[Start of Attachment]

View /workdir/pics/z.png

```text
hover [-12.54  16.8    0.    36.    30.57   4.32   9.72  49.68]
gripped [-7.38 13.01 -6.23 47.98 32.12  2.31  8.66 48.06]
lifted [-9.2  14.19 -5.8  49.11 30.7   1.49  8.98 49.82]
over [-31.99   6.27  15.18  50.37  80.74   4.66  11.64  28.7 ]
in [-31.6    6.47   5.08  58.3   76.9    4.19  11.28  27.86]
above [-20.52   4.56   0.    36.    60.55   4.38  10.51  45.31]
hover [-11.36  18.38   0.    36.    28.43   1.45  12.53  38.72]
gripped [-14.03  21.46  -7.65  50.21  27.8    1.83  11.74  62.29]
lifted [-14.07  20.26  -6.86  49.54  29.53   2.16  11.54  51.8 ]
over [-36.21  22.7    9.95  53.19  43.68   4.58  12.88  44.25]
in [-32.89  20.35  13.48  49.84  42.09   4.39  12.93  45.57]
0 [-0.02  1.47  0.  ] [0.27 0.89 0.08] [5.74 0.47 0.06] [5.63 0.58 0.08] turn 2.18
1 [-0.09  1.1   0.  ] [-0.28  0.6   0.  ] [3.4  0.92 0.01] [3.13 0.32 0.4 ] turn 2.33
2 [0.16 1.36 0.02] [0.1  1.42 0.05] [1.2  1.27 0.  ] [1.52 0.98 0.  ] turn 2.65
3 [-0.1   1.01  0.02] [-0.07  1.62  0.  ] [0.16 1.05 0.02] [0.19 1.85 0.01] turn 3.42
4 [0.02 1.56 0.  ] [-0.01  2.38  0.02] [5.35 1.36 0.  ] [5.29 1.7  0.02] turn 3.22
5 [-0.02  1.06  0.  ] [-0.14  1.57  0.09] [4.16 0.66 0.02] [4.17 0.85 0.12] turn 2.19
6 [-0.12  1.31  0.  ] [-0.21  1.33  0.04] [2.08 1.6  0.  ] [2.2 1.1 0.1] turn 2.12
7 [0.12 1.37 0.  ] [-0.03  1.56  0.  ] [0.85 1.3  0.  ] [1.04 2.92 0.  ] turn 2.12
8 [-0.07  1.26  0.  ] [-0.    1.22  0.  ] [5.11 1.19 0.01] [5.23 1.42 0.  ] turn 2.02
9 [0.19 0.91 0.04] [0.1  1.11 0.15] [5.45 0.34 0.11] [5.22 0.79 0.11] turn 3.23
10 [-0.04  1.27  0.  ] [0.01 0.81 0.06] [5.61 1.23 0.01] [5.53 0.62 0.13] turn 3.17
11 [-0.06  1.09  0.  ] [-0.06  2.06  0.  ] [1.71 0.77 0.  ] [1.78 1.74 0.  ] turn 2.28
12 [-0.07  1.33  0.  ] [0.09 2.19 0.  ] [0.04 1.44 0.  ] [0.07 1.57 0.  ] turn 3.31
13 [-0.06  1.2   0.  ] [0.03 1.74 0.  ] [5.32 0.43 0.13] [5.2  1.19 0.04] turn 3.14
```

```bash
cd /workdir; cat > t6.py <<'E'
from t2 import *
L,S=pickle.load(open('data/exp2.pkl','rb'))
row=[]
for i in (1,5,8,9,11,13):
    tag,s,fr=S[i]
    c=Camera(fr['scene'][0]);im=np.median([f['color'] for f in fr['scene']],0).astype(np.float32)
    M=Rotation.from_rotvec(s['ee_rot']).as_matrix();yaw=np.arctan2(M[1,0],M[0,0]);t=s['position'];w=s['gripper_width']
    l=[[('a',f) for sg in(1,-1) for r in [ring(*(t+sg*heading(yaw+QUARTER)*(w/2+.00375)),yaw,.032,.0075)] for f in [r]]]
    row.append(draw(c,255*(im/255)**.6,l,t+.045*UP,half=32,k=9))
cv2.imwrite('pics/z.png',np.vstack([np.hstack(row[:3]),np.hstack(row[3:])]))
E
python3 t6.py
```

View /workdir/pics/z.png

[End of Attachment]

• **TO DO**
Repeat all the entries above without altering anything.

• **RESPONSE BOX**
View /workdir/pics/z.png

```text
hover [-12.54  16.8    0.    36.    30.57   4.32   9.72  49.68]
gripped [-7.38 13.01 -6.23 47.98 32.12  2.31  8.66 48.06]
lifted [-9.2  14.19 -5.8  49.11 30.7   1.49  8.98 49.82]
over [-31.99   6.27  15.18  50.37  80.74   4.66  11.64  28.7 ]
in [-31.6    6.47   5.08  58.3   76.9    4.19  11.28  27.86]
above [-20.52   4.56   0.    36.    60.55   4.38  10.51  45.31]
hover [-11.36  18.38   0.    36.    28.43   1.45  12.53  38.72]
gripped [-14.03  21.46  -7.65  50.21  27.8    1.83  11.74  62.29]
lifted [-14.07  20.26  -6.86  49.54  29.53   2.16  11.54  51.8 ]
over [-36.21  22.7    9.95  53.19  43.68   4.58  12.88  44.25]
in [-32.89  20.35  13.48  49.84  42.09   4.39  12.93  45.57]
0 [-0.02  1.47  0.  ] [0.27 0.89 0.08] [5.74 0.47 0.06] [5.63 0.58 0.08] turn 2.18
1 [-0.09  1.1   0.  ] [-0.28  0.6   0.  ] [3.4  0.92 0.01] [3.13 0.32 0.4 ] turn 2.33
2 [0.16 1.36 0.02] [0.1  1.42 0.05] [1.2  1.27 0.  ] [1.52 0.98 0.  ] turn 2.65
3 [-0.1   1.01  0.02] [-0.07  1.62  0.  ] [0.16 1.05 0.02] [0.19 1.85 0.01] turn 3.42
4 [0.02 1.56 0.  ] [-0.01  2.38  0.02] [5.35 1.36 0.  ] [5.29 1.7  0.02] turn 3.22
5 [-0.02  1.06  0.  ] [-0.14  1.57  0.09] [4.16 0.66 0.02] [4.17 0.85 0.12] turn 2.19
6 [-0.12  1.31  0.  ] [-0.21  1.33  0.04] [2.08 1.6  0.  ] [2.2 1.1 0.1] turn 2.12
7 [0.12 1.37 0.  ] [-0.03  1.56  0.  ] [0.85 1.3  0.  ] [1.04 2.92 0.  ] turn 2.12
8 [-0.07  1.26  0.  ] [-0.    1.22  0.  ] [5.11 1.19 0.01] [5.23 1.42 0.  ] turn 2.02
9 [0.19 0.91 0.04] [0.1  1.11 0.15] [5.45 0.34 0.11] [5.22 0.79 0.11] turn 3.23
10 [-0.04  1.27  0.  ] [0.01 0.81 0.06] [5.61 1.23 0.01] [5.53 0.62 0.13] turn 3.17
11 [-0.06  1.09  0.  ] [-0.06  2.06  0.  ] [1.71 0.77 0.  ] [1.78 1.74 0.  ] turn 2.28
12 [-0.07  1.33  0.  ] [0.09 2.19 0.  ] [0.04 1.44 0.  ] [0.07 1.57 0.  ] turn 3.31
13 [-0.06  1.2   0.  ] [0.03 1.74 0.  ] [5.32 0.43 0.13] [5.2  1.19 0.04] turn 3.14
```

```bash
cd /workdir; cat > t6.py <<'E'
from t2 import *
L,S=pickle.load(open('data/exp2.pkl','rb'))
row=[]
for i in (1,5,8,9,11,13):
    tag,s,fr=S[i]
    c=Camera(fr['scene'][0]);im=np.median([f['color'] for f in fr['scene']],0).astype(np.float32)
    M=Rotation.from_rotvec(s['ee_rot']).as_matrix();yaw=np.arctan2(M[1,0],M[0,0]);t=s['position'];w=s['gripper_width']
    l=[[('a',f) for sg in(1,-1) for r in [ring(*(t+sg*heading(yaw+QUARTER)*(w/2+.00375)),yaw,.032,.0075)] for f in [r]]]
    row.append(draw(c,255*(im/255)**.6,l,t+.045*UP,half=32,k=9))
cv2.imwrite('pics/z.png',np.vstack([np.hstack(row[:3]),np.hstack(row[3:])]))
E
python3 t6.py
```

View /workdir/pics/z.png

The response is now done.